Well, not really the interview, but a story describing the interview (click on the related coverage item with a few actual quotes as well.) (Strib Article) Would love to see the full transcript if it ever becomes available. I pretty much vented my spleen last nite, so not much outrage left this morning. Like many people I tend to get angriest when I am disappointed. Before all this I really had no particularly negative impression of our Governor. I assumed he was competent, he certainly seemed to try to portray a pragmatic, middle of the road approach. This hasn’t been a good year for him. The epidemic response can only be described as incompetent, driven by panic and herd mentality, and is devolving into something worse. The handling of the riots in the aftermath of George Floyd’s death showed movement from Incompetent Blowhard to Ideological Incompetent Blowhard. Allowing unlimited wanton destruction to public and private property–most of the private property owned by or serving minorities, was a shocking disgrace. So, it would be fair to say I am disappointed in and have lost a lot of respect for the man, and it is unlikely he can redeem himself.

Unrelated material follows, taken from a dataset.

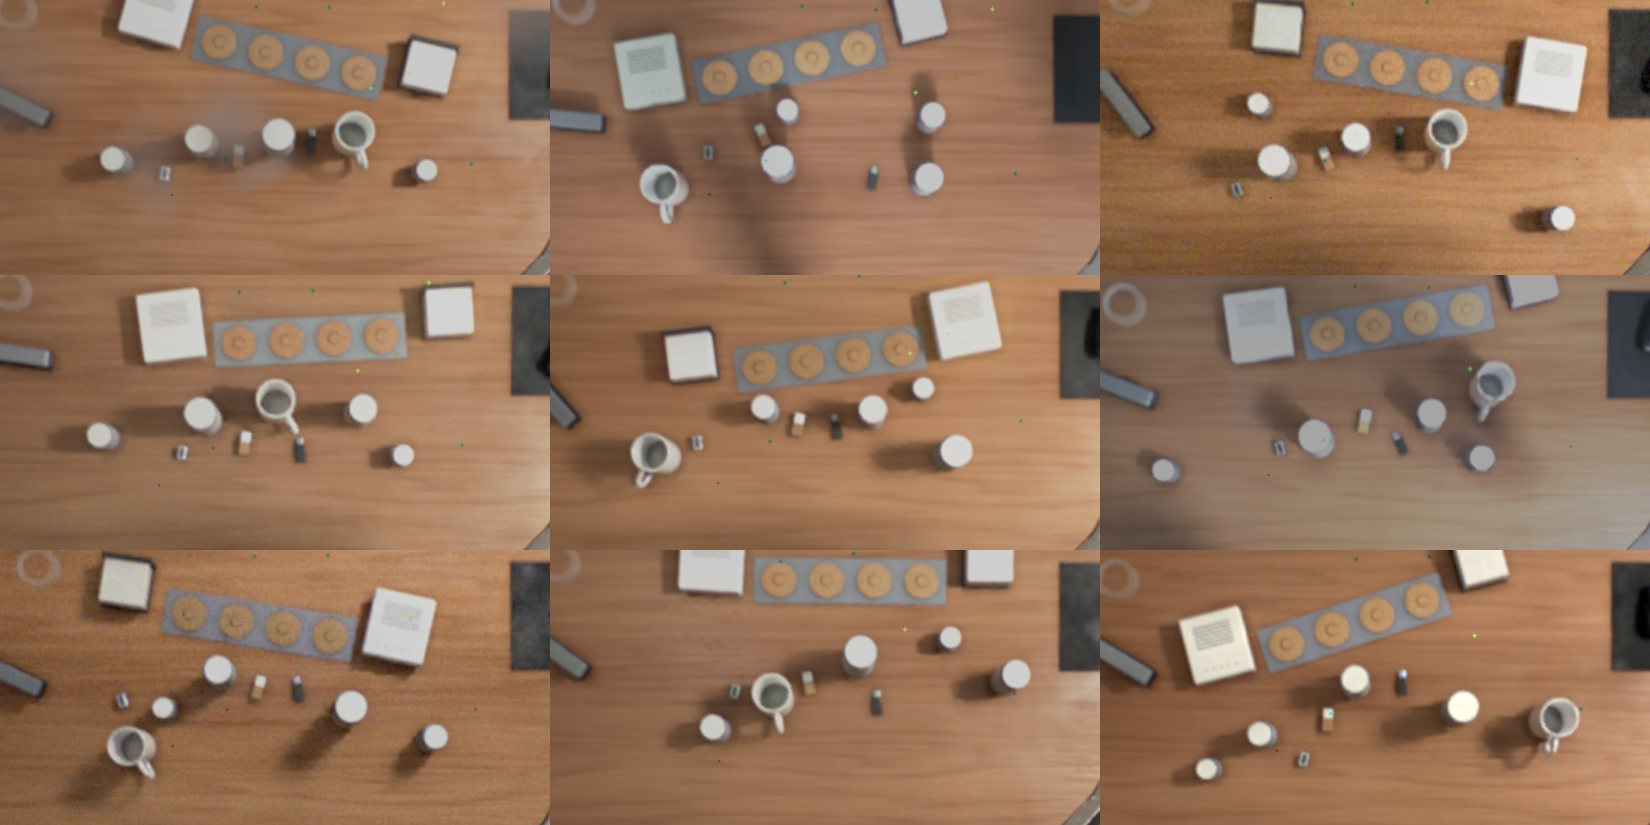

The interview was designed to be both a retrospective look at his version of one-man rule and a look forward to what might make him declare victory and give up. There isn’t actually a lot in the story. In terms of ending the dictatorship, the Governor wants community spread under 20% of cases and a test positivity rate of 4%. By community spread he is referring to unknown community transmission. So that one is totally dependent on how good or bad the state’s contact tracing efforts are. Great. The test positivity rate is an absurd measure, totally dependent on how many tests are being done and on avoiding false positives. In a low prevalence world, you could have a majority of false positives, without even considering the low “positive” issue. This is not smart testing or designing a meaningful metric for a major decision. So government as usual for him. Realistically, we will never get out of this is those are the criteria.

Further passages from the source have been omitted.